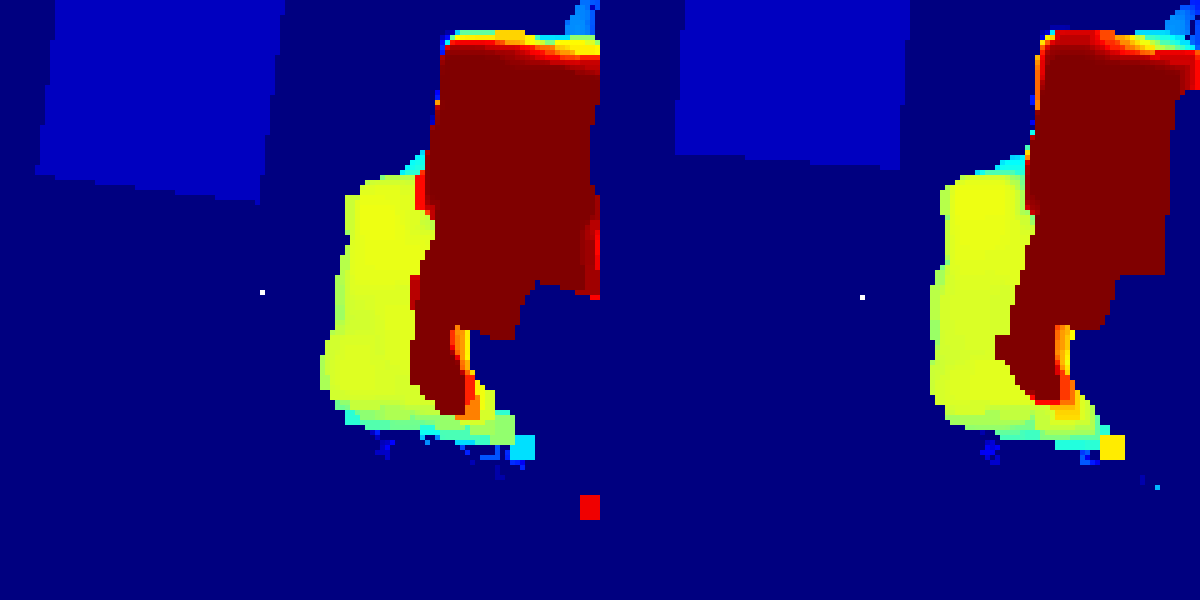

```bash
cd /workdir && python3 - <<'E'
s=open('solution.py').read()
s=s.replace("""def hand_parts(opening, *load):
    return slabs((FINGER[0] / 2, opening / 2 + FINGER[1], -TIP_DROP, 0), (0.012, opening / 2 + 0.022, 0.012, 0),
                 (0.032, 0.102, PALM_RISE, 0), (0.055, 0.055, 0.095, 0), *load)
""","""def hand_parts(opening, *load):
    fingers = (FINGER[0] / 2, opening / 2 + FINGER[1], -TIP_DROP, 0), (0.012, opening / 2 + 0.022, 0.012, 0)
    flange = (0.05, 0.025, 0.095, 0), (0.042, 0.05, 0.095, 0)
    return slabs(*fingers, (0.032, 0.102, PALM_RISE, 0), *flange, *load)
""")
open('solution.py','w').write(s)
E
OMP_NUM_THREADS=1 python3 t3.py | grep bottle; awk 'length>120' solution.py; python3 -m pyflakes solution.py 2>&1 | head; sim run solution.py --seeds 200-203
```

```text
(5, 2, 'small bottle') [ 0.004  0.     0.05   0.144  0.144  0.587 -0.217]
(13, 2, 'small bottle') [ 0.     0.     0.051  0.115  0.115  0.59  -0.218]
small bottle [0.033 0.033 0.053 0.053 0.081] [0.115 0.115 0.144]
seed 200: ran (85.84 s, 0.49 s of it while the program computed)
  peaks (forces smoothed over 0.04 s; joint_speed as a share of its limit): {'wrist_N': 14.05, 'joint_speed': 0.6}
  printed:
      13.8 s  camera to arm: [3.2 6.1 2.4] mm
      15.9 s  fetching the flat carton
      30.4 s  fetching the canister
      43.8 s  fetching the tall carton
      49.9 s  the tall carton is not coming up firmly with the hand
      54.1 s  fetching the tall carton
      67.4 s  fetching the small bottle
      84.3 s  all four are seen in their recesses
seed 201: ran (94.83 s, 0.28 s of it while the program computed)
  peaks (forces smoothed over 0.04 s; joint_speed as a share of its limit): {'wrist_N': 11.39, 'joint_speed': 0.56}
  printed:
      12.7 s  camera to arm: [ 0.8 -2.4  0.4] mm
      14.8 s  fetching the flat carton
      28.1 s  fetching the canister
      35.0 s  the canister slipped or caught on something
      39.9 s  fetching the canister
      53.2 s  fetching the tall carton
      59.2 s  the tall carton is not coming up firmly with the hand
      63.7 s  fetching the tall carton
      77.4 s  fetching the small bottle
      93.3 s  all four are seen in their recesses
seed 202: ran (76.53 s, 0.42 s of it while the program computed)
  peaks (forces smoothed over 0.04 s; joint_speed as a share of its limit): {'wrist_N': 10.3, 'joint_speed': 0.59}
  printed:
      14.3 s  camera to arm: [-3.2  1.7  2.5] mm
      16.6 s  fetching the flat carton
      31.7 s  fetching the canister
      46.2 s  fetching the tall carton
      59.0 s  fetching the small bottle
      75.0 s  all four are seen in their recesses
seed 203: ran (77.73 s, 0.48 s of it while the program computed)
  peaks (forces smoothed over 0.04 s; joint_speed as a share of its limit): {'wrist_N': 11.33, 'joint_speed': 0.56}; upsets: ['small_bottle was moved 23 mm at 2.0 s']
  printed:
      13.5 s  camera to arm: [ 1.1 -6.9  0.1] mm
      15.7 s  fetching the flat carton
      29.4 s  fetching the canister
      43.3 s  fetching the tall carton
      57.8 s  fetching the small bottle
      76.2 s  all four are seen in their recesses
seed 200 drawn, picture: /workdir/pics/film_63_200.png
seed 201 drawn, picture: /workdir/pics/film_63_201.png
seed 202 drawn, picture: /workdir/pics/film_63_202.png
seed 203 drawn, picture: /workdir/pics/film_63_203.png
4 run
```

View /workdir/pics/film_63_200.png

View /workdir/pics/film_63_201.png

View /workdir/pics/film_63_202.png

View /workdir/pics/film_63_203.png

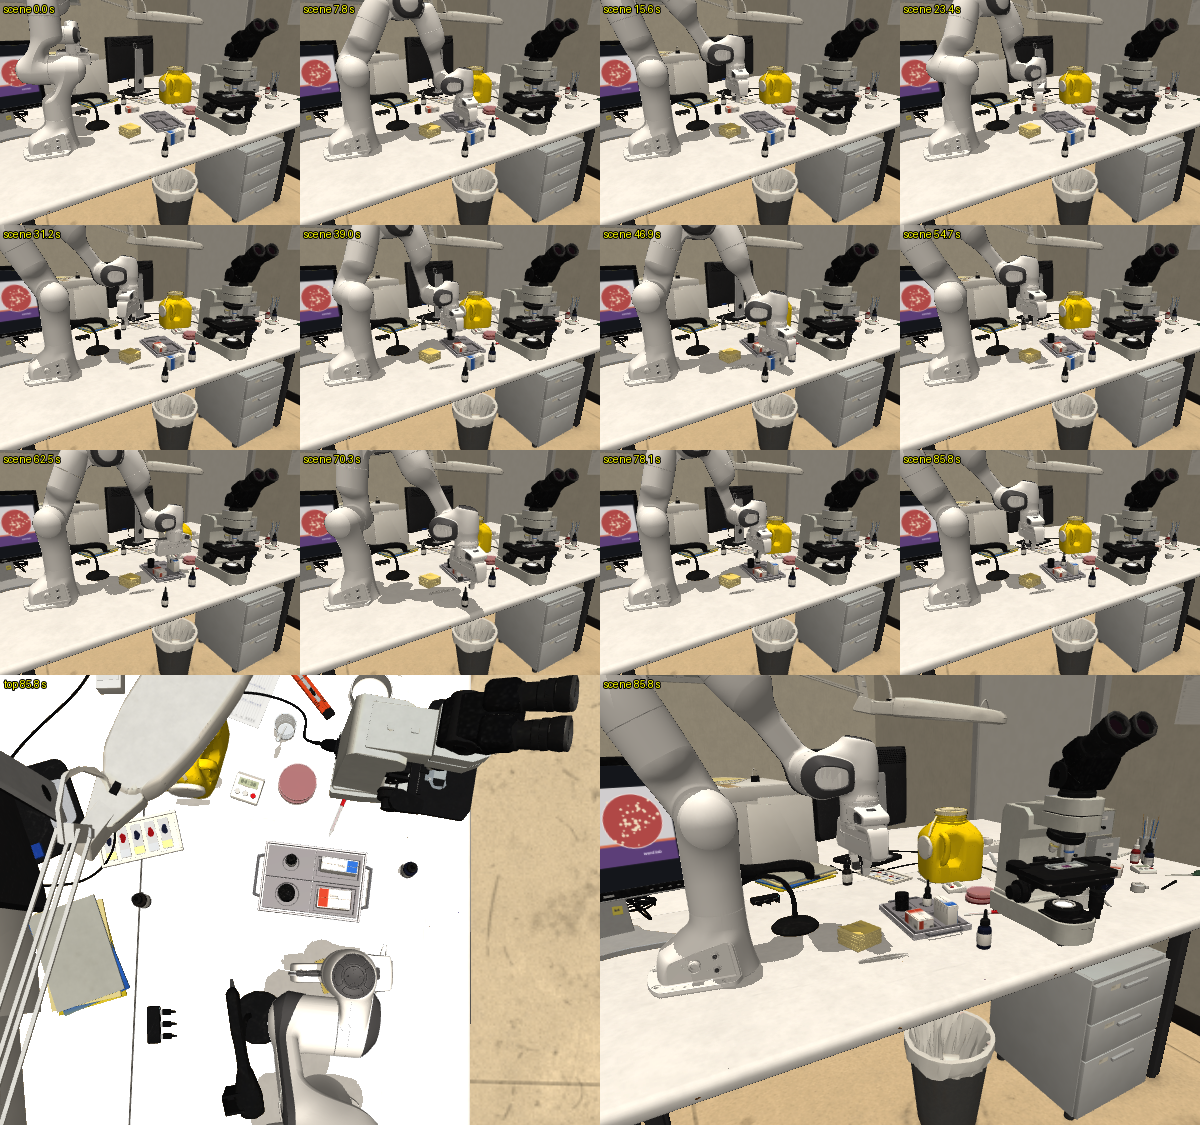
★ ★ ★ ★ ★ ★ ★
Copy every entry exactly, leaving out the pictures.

```bash
cd /workdir && python3 - <<'E'
s=open('solution.py').read()
s=s.replace("""def hand_parts(opening, *load):
    return slabs((FINGER[0] / 2, opening / 2 + FINGER[1], -TIP_DROP, 0), (0.012, opening / 2 + 0.022, 0.012, 0),
                 (0.032, 0.102, PALM_RISE, 0), (0.055, 0.055, 0.095, 0), *load)
""","""def hand_parts(opening, *load):
    fingers = (FINGER[0] / 2, opening / 2 + FINGER[1], -TIP_DROP, 0), (0.012, opening / 2 + 0.022, 0.012, 0)
    flange = (0.05, 0.025, 0.095, 0), (0.042, 0.05, 0.095, 0)
    return slabs(*fingers, (0.032, 0.102, PALM_RISE, 0), *flange, *load)
""")
open('solution.py','w').write(s)
E
OMP_NUM_THREADS=1 python3 t3.py | grep bottle; awk 'length>120' solution.py; python3 -m pyflakes solution.py 2>&1 | head; sim run solution.py --seeds 200-203
```

```text
(5, 2, 'small bottle') [ 0.004  0.     0.05   0.144  0.144  0.587 -0.217]
(13, 2, 'small bottle') [ 0.     0.     0.051  0.115  0.115  0.59  -0.218]
small bottle [0.033 0.033 0.053 0.053 0.081] [0.115 0.115 0.144]
seed 200: ran (85.84 s, 0.49 s of it while the program computed)
  peaks (forces smoothed over 0.04 s; joint_speed as a share of its limit): {'wrist_N': 14.05, 'joint_speed': 0.6}
  printed:
      13.8 s  camera to arm: [3.2 6.1 2.4] mm
      15.9 s  fetching the flat carton
      30.4 s  fetching the canister
      43.8 s  fetching the tall carton
      49.9 s  the tall carton is not coming up firmly with the hand
      54.1 s  fetching the tall carton
      67.4 s  fetching the small bottle
      84.3 s  all four are seen in their recesses
seed 201: ran (94.83 s, 0.28 s of it while the program computed)
  peaks (forces smoothed over 0.04 s; joint_speed as a share of its limit): {'wrist_N': 11.39, 'joint_speed': 0.56}
  printed:
      12.7 s  camera to arm: [ 0.8 -2.4  0.4] mm
      14.8 s  fetching the flat carton
      28.1 s  fetching the canister
      35.0 s  the canister slipped or caught on something
      39.9 s  fetching the canister
      53.2 s  fetching the tall carton
      59.2 s  the tall carton is not coming up firmly with the hand
      63.7 s  fetching the tall carton
      77.4 s  fetching the small bottle
      93.3 s  all four are seen in their recesses
seed 202: ran (76.53 s, 0.42 s of it while the program computed)
  peaks (forces smoothed over 0.04 s; joint_speed as a share of its limit): {'wrist_N': 10.3, 'joint_speed': 0.59}
  printed:
      14.3 s  camera to arm: [-3.2  1.7  2.5] mm
      16.6 s  fetching the flat carton
      31.7 s  fetching the canister
      46.2 s  fetching the tall carton
      59.0 s  fetching the small bottle
      75.0 s  all four are seen in their recesses
seed 203: ran (77.73 s, 0.48 s of it while the program computed)
  peaks (forces smoothed over 0.04 s; joint_speed as a share of its limit): {'wrist_N': 11.33, 'joint_speed': 0.56}; upsets: ['small_bottle was moved 23 mm at 2.0 s']
  printed:
      13.5 s  camera to arm: [ 1.1 -6.9  0.1] mm
      15.7 s  fetching the flat carton
      29.4 s  fetching the canister
      43.3 s  fetching the tall carton
      57.8 s  fetching the small bottle
      76.2 s  all four are seen in their recesses
seed 200 drawn, picture: /workdir/pics/film_63_200.png
seed 201 drawn, picture: /workdir/pics/film_63_201.png
seed 202 drawn, picture: /workdir/pics/film_63_202.png
seed 203 drawn, picture: /workdir/pics/film_63_203.png
4 run
```

View /workdir/pics/film_63_200.png

View /workdir/pics/film_63_201.png

View /workdir/pics/film_63_202.png

View /workdir/pics/film_63_203.png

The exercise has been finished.